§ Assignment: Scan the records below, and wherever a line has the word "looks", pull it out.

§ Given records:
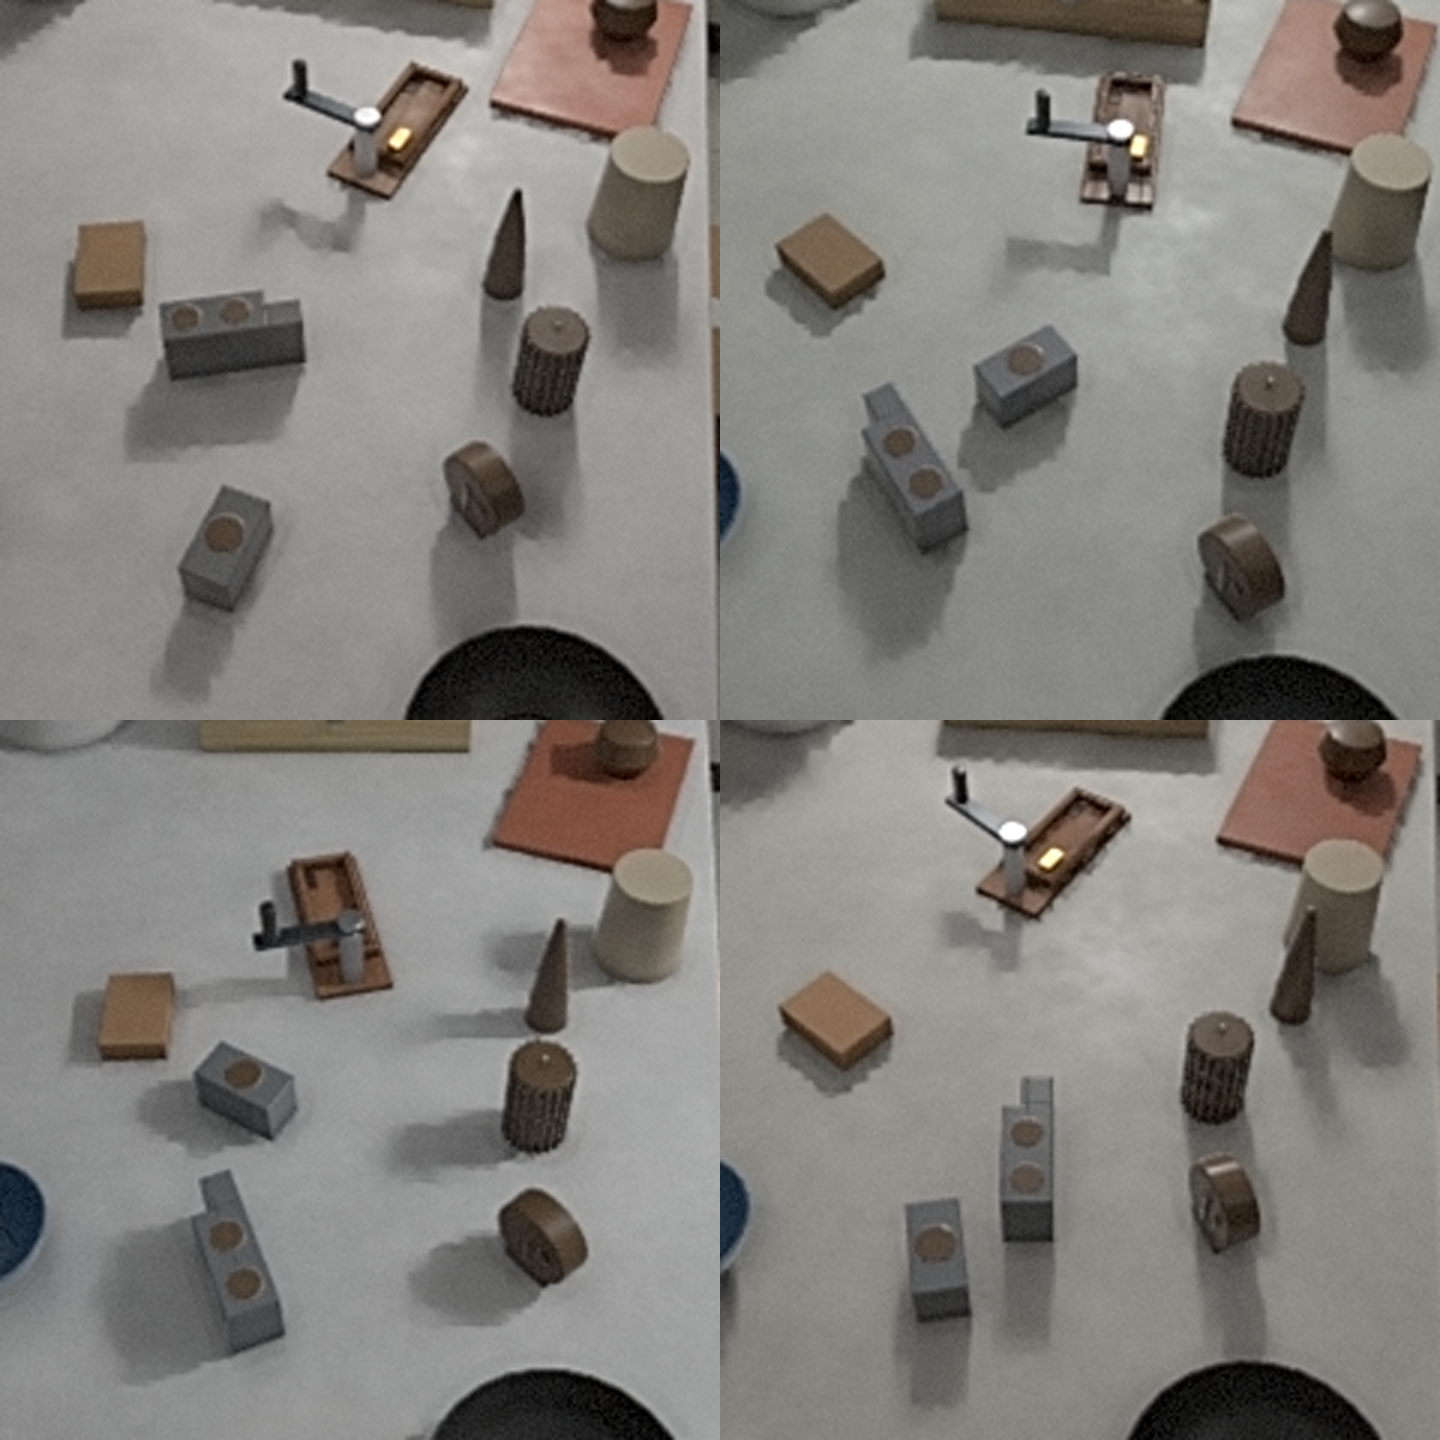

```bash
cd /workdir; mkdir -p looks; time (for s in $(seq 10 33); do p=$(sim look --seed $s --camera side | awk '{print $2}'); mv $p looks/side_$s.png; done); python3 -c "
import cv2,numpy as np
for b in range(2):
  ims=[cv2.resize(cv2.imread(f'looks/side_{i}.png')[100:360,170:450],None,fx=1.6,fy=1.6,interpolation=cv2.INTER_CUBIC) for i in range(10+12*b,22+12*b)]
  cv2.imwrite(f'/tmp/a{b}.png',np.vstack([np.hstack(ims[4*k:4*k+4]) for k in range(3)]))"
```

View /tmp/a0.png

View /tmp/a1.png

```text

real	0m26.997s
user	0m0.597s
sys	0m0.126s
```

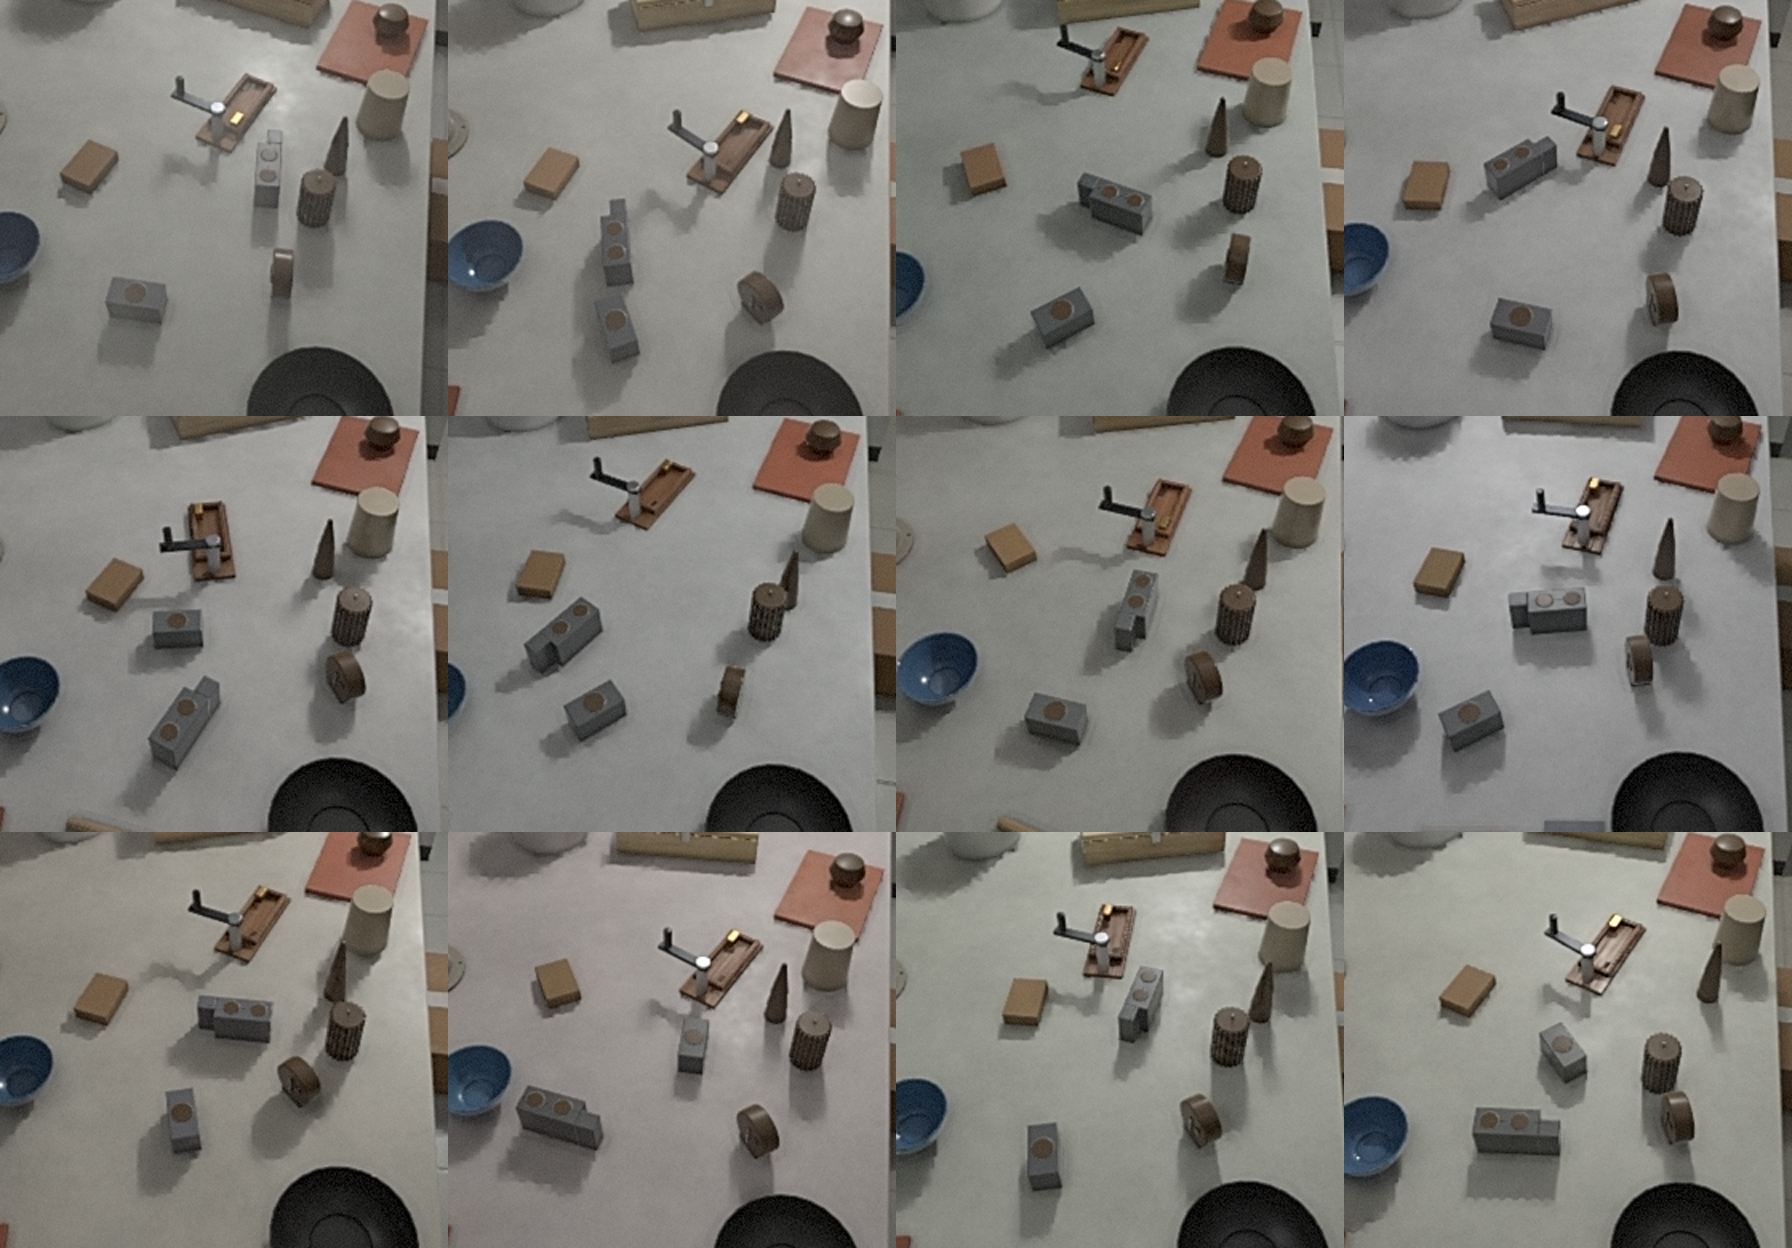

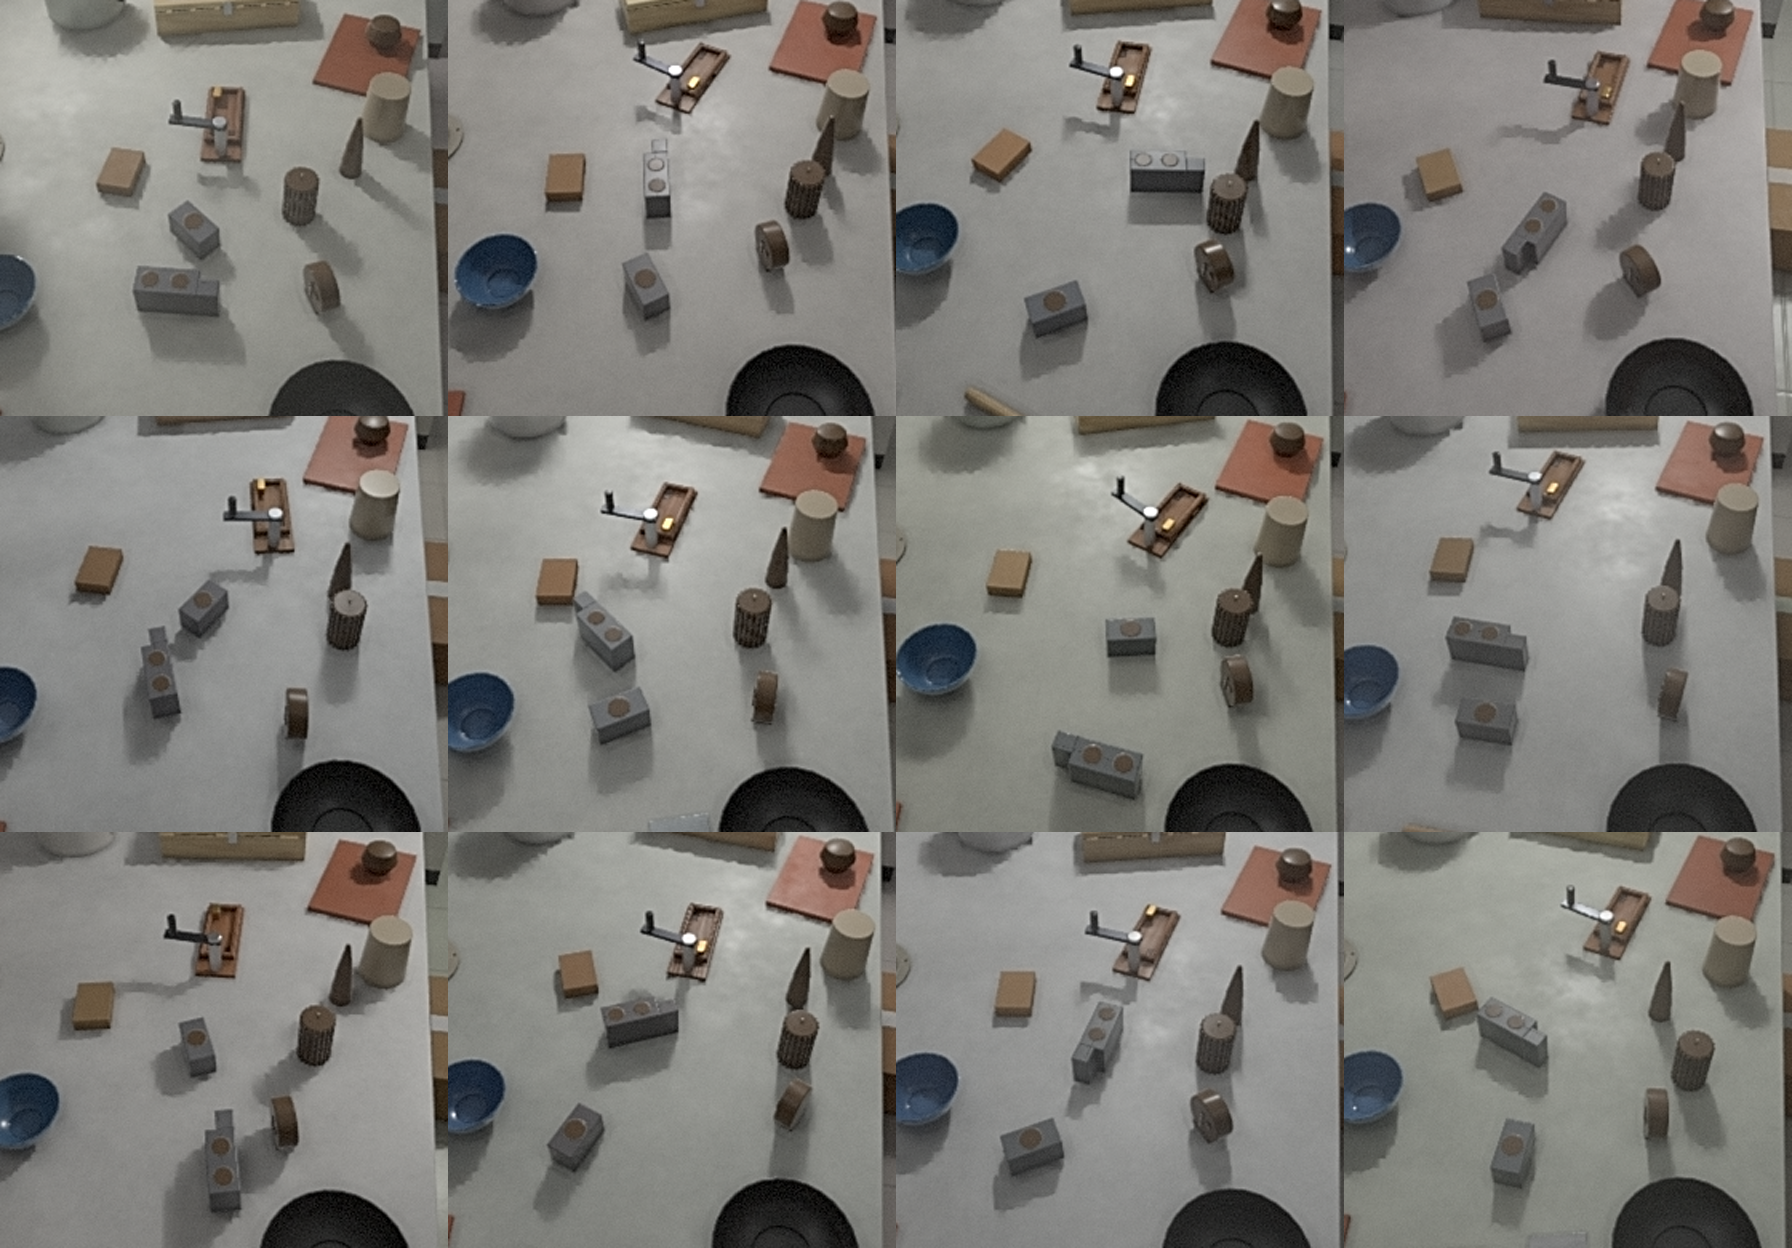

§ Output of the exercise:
cd /workdir; mkdir -p looks; time (for s in $(seq 10 33); do p=$(sim look --seed $s --camera side | awk '{print $2}'); mv $p looks/side_$s.png; done); python3 -c "
  ims=[cv2.resize(cv2.imread(f'looks/side_{i}.png')[100:360,170:450],None,fx=1.6,fy=1.6,interpolation=cv2.INTER_CUBIC) for i in range(10+12*b,22+12*b)]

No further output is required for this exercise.